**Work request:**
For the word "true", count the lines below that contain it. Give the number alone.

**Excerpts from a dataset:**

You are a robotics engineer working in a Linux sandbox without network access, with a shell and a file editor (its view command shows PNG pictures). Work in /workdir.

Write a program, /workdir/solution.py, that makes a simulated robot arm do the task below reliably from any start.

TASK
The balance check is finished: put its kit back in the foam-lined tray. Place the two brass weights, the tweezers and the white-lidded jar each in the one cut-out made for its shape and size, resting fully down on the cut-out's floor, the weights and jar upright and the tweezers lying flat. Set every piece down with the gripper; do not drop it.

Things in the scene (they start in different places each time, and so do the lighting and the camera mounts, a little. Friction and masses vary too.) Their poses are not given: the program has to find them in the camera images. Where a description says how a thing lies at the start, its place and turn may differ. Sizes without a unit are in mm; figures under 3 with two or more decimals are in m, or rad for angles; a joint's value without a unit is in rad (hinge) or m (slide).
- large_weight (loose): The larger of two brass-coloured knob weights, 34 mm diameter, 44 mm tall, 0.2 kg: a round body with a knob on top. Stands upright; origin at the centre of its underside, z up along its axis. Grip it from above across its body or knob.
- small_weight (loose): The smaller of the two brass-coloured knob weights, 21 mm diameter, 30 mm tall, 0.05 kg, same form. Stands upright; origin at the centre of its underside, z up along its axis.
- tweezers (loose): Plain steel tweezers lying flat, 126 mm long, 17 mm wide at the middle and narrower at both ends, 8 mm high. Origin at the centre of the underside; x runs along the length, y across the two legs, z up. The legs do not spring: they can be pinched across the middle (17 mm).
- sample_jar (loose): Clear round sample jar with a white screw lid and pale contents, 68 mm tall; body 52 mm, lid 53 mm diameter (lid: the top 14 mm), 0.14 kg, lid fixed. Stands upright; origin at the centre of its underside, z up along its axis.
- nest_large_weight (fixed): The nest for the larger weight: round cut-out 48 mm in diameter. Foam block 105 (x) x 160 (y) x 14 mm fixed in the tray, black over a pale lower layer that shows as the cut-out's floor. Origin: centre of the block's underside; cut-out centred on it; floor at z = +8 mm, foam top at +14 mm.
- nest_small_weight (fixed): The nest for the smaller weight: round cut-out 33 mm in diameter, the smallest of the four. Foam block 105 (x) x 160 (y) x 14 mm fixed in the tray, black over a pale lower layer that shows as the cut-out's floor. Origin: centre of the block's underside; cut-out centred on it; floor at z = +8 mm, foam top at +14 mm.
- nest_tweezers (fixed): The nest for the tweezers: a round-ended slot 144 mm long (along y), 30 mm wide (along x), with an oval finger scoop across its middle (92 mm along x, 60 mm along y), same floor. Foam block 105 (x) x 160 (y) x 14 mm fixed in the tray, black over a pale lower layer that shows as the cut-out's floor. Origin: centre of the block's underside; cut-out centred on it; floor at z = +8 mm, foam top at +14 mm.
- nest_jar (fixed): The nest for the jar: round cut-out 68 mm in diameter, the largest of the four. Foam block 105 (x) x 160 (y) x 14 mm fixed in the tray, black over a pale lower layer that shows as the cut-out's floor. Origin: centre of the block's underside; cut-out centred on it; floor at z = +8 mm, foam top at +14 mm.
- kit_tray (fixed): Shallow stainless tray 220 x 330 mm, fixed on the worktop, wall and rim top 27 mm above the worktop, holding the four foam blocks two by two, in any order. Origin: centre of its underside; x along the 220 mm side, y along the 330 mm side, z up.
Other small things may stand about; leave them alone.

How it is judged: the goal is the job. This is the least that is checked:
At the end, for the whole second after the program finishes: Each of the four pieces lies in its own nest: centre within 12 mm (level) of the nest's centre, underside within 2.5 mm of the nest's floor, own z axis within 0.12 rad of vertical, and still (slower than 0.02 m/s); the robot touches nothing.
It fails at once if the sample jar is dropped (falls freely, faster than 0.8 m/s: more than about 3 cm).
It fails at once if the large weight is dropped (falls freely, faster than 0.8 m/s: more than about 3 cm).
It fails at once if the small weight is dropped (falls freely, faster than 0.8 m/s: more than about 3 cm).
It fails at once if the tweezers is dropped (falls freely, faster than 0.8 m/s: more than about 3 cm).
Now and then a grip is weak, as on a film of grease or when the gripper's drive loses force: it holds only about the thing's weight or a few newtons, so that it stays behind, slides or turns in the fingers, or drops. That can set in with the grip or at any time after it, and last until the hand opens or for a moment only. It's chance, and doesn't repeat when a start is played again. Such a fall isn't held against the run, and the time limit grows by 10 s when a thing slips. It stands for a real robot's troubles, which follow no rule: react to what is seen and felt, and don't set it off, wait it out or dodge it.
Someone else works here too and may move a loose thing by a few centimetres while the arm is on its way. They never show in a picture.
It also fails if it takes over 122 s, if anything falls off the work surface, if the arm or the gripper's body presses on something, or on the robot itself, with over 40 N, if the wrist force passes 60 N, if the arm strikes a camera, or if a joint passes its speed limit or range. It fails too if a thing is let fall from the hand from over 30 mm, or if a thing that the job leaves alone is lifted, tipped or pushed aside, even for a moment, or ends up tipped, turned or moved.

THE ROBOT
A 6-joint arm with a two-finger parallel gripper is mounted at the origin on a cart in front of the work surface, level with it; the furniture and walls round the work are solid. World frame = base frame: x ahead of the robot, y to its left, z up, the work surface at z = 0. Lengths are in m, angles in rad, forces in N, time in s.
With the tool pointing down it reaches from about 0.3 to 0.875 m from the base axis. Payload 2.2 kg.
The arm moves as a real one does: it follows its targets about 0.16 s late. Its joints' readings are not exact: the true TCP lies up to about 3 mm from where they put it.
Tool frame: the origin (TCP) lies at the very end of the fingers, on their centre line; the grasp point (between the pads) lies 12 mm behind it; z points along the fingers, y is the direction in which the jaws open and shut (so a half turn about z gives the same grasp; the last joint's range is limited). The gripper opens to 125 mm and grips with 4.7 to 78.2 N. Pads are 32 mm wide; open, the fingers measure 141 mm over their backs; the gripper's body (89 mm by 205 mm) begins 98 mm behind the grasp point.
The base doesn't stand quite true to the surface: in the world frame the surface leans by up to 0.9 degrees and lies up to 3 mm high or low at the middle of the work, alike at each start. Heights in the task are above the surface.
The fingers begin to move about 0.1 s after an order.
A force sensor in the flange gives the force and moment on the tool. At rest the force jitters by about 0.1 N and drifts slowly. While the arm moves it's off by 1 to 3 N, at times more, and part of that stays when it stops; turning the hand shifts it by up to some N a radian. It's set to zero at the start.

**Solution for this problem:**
2